Libraries in the News: World’s oldest Bible goes online

Codex Sinaiticus: Song of Songs 1:1-4.
Codex Sinaiticus: Song of Songs 1:1-4.
The Codex Sinaiticus is the oldest known surviving manuscript of the Bible. Copied by four scribes sometime between 325 and 360, the entire Bible is in Greek, the text of the Old Testament being the Septuagint. The manuscript takes its name from the Monastery of St. Catherine in the Sinai desert, where it was discovered in 1844 by a German archaeologist Constantin von Tischendorf who brought a portion of the manuscript to Leipzig University. He returned in 1853 for more. On his final trip to the monastery in 1859, Tischendorf took 694 pages of the Bible, which he brought to St. Petersburg, Russia. The precise terms under which Tischendorf executed these transfers are disputed. In 1933, the Soviet government, desperate for cash, sold the codex to Britain for £100,000. In 1975, an additional 12 pages and 40 fragments were found at St. Catherine’s.

The Codex Sinaiticus is now split between four owners:

  • The British Library in London (347 pages).
  • Leipzig University Library (43 pages).
  • The Monastery of St. Catherine (12 pages and 14 fragments).
  • The Russian National Library in St. Petersburg (fragments of 3 pages).

In 2005, the three libraries and St. Catherine’s agreed to work together to reunite the oldest surviving Bible online. After four years of planning and work, the Bible premiered online this month at http://www.codexsinaiticus.org/en/ . The website is designed to appeal both to scholars and general readers. The site has proven far more popular than the creators anticipated and as a result is still running a little slow. The website features easy navigation and reunites, digitally, for the first time in 165 years one of the most important documents from Christian history.
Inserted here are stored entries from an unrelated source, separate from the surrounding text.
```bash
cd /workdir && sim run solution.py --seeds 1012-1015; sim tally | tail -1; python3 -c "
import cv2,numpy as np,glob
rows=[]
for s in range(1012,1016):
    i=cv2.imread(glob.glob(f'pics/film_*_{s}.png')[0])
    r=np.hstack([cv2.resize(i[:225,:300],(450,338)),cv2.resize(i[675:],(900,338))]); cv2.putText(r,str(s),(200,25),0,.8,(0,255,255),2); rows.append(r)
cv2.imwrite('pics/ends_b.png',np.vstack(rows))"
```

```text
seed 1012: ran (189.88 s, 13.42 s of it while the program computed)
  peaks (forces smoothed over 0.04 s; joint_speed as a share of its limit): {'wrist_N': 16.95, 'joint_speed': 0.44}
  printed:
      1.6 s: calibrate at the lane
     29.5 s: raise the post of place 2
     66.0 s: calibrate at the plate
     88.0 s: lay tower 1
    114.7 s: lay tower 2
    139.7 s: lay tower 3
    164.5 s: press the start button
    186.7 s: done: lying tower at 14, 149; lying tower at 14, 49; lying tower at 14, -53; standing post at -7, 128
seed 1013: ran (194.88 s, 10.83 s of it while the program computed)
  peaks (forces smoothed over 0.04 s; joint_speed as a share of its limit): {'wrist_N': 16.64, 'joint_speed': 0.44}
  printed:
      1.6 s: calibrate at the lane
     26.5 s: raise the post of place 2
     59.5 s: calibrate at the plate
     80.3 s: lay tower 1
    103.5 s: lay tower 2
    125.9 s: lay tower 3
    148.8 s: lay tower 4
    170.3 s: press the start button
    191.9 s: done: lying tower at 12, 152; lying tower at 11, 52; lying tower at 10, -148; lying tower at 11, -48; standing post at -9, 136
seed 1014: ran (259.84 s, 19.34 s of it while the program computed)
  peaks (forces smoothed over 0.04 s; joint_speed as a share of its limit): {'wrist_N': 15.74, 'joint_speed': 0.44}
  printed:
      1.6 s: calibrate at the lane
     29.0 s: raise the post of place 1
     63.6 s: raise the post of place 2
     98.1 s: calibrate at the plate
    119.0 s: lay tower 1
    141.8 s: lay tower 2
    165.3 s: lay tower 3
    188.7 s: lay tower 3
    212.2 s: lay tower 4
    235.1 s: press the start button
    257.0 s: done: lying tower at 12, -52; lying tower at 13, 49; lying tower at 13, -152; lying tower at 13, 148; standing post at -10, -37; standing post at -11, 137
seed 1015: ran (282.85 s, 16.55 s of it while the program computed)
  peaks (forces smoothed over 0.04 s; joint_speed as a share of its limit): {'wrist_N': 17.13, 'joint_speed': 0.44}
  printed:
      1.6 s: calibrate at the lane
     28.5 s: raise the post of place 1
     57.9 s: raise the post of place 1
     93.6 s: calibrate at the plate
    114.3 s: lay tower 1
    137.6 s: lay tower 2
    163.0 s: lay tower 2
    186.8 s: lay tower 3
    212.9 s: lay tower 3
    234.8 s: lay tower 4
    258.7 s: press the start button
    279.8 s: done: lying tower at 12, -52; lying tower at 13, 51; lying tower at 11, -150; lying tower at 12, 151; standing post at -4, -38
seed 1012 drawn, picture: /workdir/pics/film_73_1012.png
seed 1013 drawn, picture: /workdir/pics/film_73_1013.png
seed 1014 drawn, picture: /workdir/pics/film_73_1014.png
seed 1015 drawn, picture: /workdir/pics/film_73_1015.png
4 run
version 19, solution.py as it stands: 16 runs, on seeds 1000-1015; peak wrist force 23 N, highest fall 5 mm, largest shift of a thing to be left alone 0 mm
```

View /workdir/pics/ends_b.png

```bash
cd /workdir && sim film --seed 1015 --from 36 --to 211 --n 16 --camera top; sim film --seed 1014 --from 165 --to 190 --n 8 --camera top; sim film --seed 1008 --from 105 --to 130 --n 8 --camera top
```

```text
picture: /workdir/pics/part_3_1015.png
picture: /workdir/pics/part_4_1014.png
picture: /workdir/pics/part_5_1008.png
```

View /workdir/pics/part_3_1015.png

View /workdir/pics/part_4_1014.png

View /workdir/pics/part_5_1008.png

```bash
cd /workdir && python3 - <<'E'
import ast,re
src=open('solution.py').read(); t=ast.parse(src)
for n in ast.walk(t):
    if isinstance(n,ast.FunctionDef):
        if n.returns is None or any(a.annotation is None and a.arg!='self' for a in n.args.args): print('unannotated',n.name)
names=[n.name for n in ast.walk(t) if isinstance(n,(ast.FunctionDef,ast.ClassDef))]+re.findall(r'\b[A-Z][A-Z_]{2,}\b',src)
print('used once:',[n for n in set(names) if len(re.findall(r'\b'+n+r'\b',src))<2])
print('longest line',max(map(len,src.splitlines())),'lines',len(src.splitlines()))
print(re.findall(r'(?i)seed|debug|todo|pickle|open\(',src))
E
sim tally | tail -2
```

2 thoughts on “Libraries in the News: World’s oldest Bible goes online

  1. JBChristian

    Fascinating! That the British Library and the other 3 libraries are sharing the “oldest known surviving MSS of The Bible.” I have been looking for years to find the text of probably the next oldest MSS Bible. It is reputed to be circa 401-450 A.D. in an Irish university library and has Keltic text, translated from Greek, and interlined between the Keltic text is Jerome’s Vulgate in Latin. Bob Sevigny, Harold Henkel, and other Bible antiquarians, do you know what library in Ireland has this? Its microfilm used to exist in the Library of Congress, and was listed in the LOC holdings in the 1980s; I saw the listing in 1988 or 1989. According to Biola Univ. Library, it still existed in the LOC as of the late 1980s, perhaps microfilmed by Univ. of Michigan, at Ann Arbor. In the early 1990s, it could no longer be found in LOC holdings. Any info would be greatly appreciated. Its existence proves a very important point for Western Christianity, so I would sure like to know if its microfilm is still available.

  2. amberj

    Hello, in reply to JBChristian, I do not know which library in Ireland has the MSS text you have in mind but a good place to start looking might be a Web page such as the one located at: http://lists.webjunction.org/libweb/Ireland.html
    or here: http://www.niceone.com/irl/subcat/5/14/0/0/Universities%20%26%20Colleges.html.
    Each of the links on these pages leads to an online library catalog where searching can be done. Perhaps Dr. Bruce Metzer’s classic text, The Early Versions of the New Testament, may also be a help:, http://books.google.com/books?id=aMwy-0D_6NEC&pg=PA340&lpg=PA340&dq=kells+vulgate+latin+interlinear&source=bl&ots=kLgm6Dq5oY&sig=zo9KrUJZibt9eJfBc92TStbzCJQ&hl=en&ei=tkuUSrrsCdiQtgeuv7RM&sa=X&oi=book_result&ct=result&resnum=6#v=onepage&q=kells%20vulgate%20latin%20interlinear&f=false.